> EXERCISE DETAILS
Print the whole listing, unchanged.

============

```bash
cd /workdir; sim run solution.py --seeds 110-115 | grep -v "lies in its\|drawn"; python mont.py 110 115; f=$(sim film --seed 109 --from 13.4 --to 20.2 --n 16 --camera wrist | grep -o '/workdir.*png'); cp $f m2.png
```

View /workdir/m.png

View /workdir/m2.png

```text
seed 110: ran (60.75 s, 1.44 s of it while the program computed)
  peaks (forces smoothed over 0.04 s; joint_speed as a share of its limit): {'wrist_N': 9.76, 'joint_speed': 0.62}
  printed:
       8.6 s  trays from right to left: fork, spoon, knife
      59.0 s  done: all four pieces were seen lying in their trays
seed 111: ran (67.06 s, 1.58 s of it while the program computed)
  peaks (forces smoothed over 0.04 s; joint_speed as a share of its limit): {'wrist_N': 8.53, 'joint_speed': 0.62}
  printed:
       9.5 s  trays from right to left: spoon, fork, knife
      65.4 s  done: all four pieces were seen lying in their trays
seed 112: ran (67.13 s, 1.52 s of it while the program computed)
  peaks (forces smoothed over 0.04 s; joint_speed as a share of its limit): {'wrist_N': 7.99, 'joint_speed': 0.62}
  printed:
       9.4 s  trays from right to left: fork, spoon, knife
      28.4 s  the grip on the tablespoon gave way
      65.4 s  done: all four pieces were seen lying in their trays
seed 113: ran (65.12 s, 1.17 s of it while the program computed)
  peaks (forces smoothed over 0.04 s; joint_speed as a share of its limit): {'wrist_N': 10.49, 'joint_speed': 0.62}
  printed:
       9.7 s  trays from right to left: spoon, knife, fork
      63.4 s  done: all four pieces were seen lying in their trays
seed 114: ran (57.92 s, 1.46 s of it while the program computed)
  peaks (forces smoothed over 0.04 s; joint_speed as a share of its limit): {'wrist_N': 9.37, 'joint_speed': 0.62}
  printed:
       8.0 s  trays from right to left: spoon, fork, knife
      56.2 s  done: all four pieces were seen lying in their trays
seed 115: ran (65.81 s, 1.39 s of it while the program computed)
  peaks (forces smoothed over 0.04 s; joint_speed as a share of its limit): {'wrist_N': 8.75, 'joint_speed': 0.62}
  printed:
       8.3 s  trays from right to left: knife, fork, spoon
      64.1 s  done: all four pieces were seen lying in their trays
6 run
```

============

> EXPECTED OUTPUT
```bash
cd /workdir; sim run solution.py --seeds 110-115 | grep -v "lies in its\|drawn"; python mont.py 110 115; f=$(sim film --seed 109 --from 13.4 --to 20.2 --n 16 --camera wrist | grep -o '/workdir.*png'); cp $f m2.png
```

View /workdir/m.png

View /workdir/m2.png

```text
seed 110: ran (60.75 s, 1.44 s of it while the program computed)
  peaks (forces smoothed over 0.04 s; joint_speed as a share of its limit): {'wrist_N': 9.76, 'joint_speed': 0.62}
  printed:
       8.6 s  trays from right to left: fork, spoon, knife
      59.0 s  done: all four pieces were seen lying in their trays
seed 111: ran (67.06 s, 1.58 s of it while the program computed)
  peaks (forces smoothed over 0.04 s; joint_speed as a share of its limit): {'wrist_N': 8.53, 'joint_speed': 0.62}
  printed:
       9.5 s  trays from right to left: spoon, fork, knife
      65.4 s  done: all four pieces were seen lying in their trays
seed 112: ran (67.13 s, 1.52 s of it while the program computed)
  peaks (forces smoothed over 0.04 s; joint_speed as a share of its limit): {'wrist_N': 7.99, 'joint_speed': 0.62}
  printed:
       9.4 s  trays from right to left: fork, spoon, knife
      28.4 s  the grip on the tablespoon gave way
      65.4 s  done: all four pieces were seen lying in their trays
seed 113: ran (65.12 s, 1.17 s of it while the program computed)
  peaks (forces smoothed over 0.04 s; joint_speed as a share of its limit): {'wrist_N': 10.49, 'joint_speed': 0.62}
  printed:
       9.7 s  trays from right to left: spoon, knife, fork
      63.4 s  done: all four pieces were seen lying in their trays
seed 114: ran (57.92 s, 1.46 s of it while the program computed)
  peaks (forces smoothed over 0.04 s; joint_speed as a share of its limit): {'wrist_N': 9.37, 'joint_speed': 0.62}
  printed:
       8.0 s  trays from right to left: spoon, fork, knife
      56.2 s  done: all four pieces were seen lying in their trays
seed 115: ran (65.81 s, 1.39 s of it while the program computed)
  peaks (forces smoothed over 0.04 s; joint_speed as a share of its limit): {'wrist_N': 8.75, 'joint_speed': 0.62}
  printed:
       8.3 s  trays from right to left: knife, fork, spoon
      64.1 s  done: all four pieces were seen lying in their trays
6 run
```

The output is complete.